Hasil analisis unsur-unsur pencemar dan logam berat dalam sampel air sungai yang
digunakan sebagai sumber air pengairan menunjukkan kandungan B3 dan logam
berat tersebut masih dibawah batas kritis, kecuali Na dan SO4. Tetapi sampel air
diambil dari bagian dasar sungai yang bercampur lumpur, memiliki kandungan Pb,
Cr, Co, Ni, Zn, dan Cu umumnya melebihi batas kritis logam berat dalam air.
Tingginya kandungan logam berat dalam lumpur di dasar sungai, diduga karena
proses pengendapan yang terjadi terus-menerus.
BAB V
PENUTUP
5.1 Kesimpulan
Pada prinsipnya, upaya pencegahan dan penanggulangan pencemaran di
lingkungan air dan produk pertanian adalah diantaranya dengan mengurangi
penggunaan bahan pencemar (reduce), menggunakan kembali barang atau bahan
untuk kegunaan yang sama (reuse), dan mendaur ulang barang atau bahan (recycle).
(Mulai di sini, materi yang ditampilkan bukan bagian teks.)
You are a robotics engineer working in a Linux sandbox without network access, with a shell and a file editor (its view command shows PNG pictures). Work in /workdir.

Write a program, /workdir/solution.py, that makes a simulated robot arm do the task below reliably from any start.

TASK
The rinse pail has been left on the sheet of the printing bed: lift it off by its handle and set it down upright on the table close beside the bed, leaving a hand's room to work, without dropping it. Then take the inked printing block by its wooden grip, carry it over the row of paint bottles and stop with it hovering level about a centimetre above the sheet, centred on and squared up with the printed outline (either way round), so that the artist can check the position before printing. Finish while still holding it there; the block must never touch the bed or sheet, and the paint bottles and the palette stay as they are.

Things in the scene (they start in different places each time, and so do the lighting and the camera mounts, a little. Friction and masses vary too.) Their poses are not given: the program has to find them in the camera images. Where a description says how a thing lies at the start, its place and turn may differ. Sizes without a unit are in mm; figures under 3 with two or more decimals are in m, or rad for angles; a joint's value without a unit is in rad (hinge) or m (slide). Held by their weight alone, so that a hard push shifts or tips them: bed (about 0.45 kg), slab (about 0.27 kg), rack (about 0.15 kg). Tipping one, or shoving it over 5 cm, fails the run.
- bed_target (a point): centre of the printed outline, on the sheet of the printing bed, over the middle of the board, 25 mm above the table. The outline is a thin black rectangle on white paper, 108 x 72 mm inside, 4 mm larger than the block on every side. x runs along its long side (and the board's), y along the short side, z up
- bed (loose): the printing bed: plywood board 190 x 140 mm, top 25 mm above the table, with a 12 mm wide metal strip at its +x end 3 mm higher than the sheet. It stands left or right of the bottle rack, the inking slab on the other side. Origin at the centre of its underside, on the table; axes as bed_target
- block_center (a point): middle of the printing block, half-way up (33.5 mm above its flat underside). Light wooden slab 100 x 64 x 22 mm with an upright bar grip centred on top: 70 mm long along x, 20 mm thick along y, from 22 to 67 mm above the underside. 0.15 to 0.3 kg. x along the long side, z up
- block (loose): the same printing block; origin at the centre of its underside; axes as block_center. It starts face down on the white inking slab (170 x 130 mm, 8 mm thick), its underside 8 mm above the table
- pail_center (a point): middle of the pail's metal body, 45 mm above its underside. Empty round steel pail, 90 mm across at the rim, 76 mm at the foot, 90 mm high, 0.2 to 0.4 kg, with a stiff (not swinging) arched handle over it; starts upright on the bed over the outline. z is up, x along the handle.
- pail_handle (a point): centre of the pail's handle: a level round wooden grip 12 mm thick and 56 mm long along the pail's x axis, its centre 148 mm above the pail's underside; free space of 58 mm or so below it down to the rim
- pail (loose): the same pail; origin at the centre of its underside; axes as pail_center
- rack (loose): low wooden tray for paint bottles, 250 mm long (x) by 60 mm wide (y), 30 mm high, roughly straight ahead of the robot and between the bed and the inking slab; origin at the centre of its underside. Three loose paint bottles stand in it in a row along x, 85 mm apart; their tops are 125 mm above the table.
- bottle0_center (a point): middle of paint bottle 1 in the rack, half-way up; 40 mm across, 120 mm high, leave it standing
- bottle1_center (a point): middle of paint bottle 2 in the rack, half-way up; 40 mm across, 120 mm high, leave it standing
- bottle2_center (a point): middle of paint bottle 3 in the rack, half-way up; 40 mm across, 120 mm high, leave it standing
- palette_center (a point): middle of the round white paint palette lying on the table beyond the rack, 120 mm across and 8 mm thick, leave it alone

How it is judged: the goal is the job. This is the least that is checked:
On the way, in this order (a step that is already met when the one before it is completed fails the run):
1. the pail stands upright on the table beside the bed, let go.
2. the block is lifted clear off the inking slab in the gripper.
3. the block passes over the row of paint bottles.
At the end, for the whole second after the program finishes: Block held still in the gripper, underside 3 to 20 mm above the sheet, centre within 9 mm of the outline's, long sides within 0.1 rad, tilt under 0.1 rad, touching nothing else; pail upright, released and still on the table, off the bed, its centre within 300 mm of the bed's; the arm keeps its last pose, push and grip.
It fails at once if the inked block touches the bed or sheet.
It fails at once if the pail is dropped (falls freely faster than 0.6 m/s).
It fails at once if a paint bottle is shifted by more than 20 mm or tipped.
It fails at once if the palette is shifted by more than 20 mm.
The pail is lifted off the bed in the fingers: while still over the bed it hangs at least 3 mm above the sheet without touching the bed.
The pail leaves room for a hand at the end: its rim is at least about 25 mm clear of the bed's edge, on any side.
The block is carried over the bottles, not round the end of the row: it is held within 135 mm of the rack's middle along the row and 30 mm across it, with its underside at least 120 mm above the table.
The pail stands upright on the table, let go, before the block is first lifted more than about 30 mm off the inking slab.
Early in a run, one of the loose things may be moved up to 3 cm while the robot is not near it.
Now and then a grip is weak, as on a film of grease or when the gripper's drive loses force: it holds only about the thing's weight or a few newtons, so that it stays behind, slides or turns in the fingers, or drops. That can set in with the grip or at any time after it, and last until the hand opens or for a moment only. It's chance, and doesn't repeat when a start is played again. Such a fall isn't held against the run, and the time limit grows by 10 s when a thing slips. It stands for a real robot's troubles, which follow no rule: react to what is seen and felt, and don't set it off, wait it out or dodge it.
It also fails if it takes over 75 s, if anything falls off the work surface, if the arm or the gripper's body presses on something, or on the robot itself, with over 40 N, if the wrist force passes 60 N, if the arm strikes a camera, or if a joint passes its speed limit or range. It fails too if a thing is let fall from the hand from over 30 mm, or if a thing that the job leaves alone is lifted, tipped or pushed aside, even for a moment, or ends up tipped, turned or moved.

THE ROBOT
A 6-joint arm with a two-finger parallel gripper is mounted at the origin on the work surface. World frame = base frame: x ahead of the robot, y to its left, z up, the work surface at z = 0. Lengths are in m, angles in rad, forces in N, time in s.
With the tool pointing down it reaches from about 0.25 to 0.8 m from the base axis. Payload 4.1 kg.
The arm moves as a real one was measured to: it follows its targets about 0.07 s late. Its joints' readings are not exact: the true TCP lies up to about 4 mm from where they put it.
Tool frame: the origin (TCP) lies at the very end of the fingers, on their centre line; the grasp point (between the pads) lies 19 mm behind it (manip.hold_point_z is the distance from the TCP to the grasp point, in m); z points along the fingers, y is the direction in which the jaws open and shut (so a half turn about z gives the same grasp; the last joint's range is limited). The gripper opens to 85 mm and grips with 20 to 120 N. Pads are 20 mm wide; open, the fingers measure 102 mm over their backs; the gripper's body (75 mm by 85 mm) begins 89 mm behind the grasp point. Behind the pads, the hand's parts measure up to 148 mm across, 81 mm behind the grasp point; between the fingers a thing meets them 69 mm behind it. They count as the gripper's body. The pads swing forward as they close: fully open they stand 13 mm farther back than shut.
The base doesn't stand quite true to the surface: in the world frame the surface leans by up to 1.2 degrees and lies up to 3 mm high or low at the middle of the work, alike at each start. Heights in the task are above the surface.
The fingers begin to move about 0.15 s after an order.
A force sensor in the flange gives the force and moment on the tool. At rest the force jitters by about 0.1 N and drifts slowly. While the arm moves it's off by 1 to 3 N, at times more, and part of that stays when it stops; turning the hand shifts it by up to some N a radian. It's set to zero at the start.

Namun disamping itu untuk lebih mengefektifkan pencegahan dan
penanggulangan pencemaran, secara umum perlu dilakukan beberapa langkah
sebagai berikut :
a. Konservasi Sumber Air
Konservasi sumber air meliputi perlindungan daerah resapan air dengan
menerapkan pembatasan pembangunan, pelarangan penebangan dan
pembukaan hutan, penguasaan sumber-sumber air oleh individu atau
pengambilan yang berlebihan, perlindungan dari pencemaran baik
domestik maupun dari industry.
b. Monitoring dan Evaluasi
Monitoring diperlukan untuk pengisian data-data perairan yang dianggap
rawan atau beresiko mencemari dan pada tahap berikutnya dilakukan
evaluasi untuk keperluan pengambilan tindakan.
c. Kegiatan Produksi Pertanian Bersih
Kegiatan produksi bersih adalah kegiatan internal dari pengusaha, namun
demikian tetap berhubungan dengan pemerintahan. Produksi bersih
dimulai dari pemilihan bahan baku, pemrosesan ramah lingkungan,
pengepakan hingga proses pendistribusian produk.